Improved buy-to-let rates spurring investor resurgence

An increased number of buy-to-let loans are being taken out – counteracting the trend of landlords leaving the sector, analysis from mortgage advisor Alexander Hall has revealed.
There were some 52,648 buy-to-let loans issued during the final three months of 2024, marking a 7.7% increase on the previous quarter and the highest total seen since the start of 2023.
Whilst this increase in new loan activity was largely driven by existing investors looking to remortgage, accounting for 62.4% of all new loans issued, 34.7% came via new rental property purchases, up from 33% the previous year.
In 2025 Alexander Hall predicted the number of buy-to-let loans issued remaining above 50,000.
During Q4 2024, the average rate sat at 4.28%, down from 4.40% the previous quarter and from 5.59% versus the year before (Q4 2023).

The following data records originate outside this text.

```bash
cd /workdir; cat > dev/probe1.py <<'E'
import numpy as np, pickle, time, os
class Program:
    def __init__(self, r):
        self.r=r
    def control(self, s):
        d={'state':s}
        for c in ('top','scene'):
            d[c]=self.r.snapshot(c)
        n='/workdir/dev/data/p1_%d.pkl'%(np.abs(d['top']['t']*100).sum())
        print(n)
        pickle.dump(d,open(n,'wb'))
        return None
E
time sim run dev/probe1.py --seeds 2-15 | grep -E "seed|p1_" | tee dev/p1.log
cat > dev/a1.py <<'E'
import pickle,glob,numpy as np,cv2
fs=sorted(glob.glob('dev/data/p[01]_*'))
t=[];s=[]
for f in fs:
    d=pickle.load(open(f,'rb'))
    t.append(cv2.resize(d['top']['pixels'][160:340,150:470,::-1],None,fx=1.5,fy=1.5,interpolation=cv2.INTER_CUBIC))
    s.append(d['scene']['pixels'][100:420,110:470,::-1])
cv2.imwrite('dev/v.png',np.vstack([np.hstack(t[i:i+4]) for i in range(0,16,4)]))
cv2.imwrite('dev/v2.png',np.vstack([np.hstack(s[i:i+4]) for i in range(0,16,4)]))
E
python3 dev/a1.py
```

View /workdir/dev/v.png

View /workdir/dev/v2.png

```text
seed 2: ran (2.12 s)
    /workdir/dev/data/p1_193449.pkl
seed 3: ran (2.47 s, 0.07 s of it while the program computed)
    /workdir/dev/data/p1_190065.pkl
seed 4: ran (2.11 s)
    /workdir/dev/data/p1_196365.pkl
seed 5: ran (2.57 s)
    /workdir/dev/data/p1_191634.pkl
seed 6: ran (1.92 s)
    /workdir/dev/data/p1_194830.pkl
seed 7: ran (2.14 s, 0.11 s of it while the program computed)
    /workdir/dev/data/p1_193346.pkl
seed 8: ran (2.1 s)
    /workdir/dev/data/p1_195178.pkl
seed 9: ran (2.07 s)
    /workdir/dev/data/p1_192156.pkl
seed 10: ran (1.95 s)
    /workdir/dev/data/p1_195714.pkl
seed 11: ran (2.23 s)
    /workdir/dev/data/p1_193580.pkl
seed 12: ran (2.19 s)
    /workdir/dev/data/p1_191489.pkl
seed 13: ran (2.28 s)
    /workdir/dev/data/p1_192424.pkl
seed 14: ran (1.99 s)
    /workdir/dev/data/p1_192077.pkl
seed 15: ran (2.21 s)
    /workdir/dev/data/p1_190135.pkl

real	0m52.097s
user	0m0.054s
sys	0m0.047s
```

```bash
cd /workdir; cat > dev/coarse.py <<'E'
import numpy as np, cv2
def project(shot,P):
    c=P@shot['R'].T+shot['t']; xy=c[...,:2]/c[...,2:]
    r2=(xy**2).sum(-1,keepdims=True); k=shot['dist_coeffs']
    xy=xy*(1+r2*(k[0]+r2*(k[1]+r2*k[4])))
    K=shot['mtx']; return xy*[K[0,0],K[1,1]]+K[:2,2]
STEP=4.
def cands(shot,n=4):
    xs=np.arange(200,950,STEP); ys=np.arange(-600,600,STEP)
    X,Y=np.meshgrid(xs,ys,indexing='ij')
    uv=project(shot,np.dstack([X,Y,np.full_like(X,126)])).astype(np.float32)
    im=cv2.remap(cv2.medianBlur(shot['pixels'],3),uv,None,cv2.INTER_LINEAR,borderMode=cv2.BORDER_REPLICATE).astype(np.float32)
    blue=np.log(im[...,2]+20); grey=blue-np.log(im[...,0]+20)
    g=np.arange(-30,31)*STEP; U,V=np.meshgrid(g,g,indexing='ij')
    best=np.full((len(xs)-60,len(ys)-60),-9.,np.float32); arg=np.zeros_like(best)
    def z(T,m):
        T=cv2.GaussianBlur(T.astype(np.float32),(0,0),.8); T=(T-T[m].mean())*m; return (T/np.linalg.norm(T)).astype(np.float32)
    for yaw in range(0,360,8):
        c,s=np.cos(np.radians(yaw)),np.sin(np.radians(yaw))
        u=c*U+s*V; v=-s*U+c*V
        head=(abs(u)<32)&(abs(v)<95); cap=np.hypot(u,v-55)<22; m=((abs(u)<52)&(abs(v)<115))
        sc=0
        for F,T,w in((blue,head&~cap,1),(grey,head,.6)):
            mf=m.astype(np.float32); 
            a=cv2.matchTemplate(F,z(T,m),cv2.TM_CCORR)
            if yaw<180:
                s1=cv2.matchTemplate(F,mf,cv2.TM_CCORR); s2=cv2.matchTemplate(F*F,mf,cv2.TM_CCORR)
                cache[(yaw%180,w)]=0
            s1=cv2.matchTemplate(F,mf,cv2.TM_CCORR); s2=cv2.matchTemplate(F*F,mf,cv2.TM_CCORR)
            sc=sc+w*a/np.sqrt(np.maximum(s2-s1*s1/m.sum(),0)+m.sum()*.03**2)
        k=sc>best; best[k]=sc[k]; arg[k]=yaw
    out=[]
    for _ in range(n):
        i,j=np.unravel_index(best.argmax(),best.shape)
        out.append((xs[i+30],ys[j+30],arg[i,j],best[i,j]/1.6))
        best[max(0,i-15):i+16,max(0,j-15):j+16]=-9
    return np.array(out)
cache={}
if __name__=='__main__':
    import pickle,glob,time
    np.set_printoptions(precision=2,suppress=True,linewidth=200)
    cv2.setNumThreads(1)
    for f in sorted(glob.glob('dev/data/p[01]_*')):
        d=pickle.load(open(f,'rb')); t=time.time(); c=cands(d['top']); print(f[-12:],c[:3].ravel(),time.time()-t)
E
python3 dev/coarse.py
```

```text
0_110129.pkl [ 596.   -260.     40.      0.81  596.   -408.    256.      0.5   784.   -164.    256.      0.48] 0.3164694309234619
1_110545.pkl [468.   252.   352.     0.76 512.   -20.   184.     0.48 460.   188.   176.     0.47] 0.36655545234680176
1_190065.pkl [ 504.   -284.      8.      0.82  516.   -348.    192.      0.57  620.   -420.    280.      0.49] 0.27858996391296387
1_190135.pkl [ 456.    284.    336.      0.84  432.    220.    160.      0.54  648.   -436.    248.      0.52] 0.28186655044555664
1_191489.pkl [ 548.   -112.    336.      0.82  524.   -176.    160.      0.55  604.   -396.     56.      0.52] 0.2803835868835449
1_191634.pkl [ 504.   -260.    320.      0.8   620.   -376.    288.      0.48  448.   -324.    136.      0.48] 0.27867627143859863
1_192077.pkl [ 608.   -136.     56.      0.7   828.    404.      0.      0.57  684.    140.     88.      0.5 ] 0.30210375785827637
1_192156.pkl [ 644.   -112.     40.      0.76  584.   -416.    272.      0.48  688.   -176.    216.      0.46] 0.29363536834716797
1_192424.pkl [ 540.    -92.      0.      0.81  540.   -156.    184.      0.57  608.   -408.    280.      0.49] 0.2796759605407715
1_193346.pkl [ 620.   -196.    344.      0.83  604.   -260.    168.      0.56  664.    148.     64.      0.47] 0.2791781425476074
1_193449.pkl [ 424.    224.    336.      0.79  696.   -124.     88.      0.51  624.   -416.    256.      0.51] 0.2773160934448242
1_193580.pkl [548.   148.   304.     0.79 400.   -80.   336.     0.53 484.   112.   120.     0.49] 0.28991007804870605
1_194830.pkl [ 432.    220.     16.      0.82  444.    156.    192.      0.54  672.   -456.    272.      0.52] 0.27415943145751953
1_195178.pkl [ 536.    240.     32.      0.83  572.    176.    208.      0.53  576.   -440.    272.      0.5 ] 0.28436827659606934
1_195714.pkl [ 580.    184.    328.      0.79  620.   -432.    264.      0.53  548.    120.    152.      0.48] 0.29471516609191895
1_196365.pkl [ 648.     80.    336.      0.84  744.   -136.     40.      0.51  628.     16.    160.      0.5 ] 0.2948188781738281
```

Stephanie Daley, director of partnerships at mortgage advisor, Alexander Hall, said: “The number of buy-to-let loans issued and the value of these loans has increased substantially over the course of last year, with continued growth forecast for 2025.
“This increase in buy-to-let investor activity is being largely driven by those looking to remortgage, but we’ve also seen an increase in new investment and it’s clear that the improvements to buy-to-let mortgage rates are helping to drive confidence across the sector.”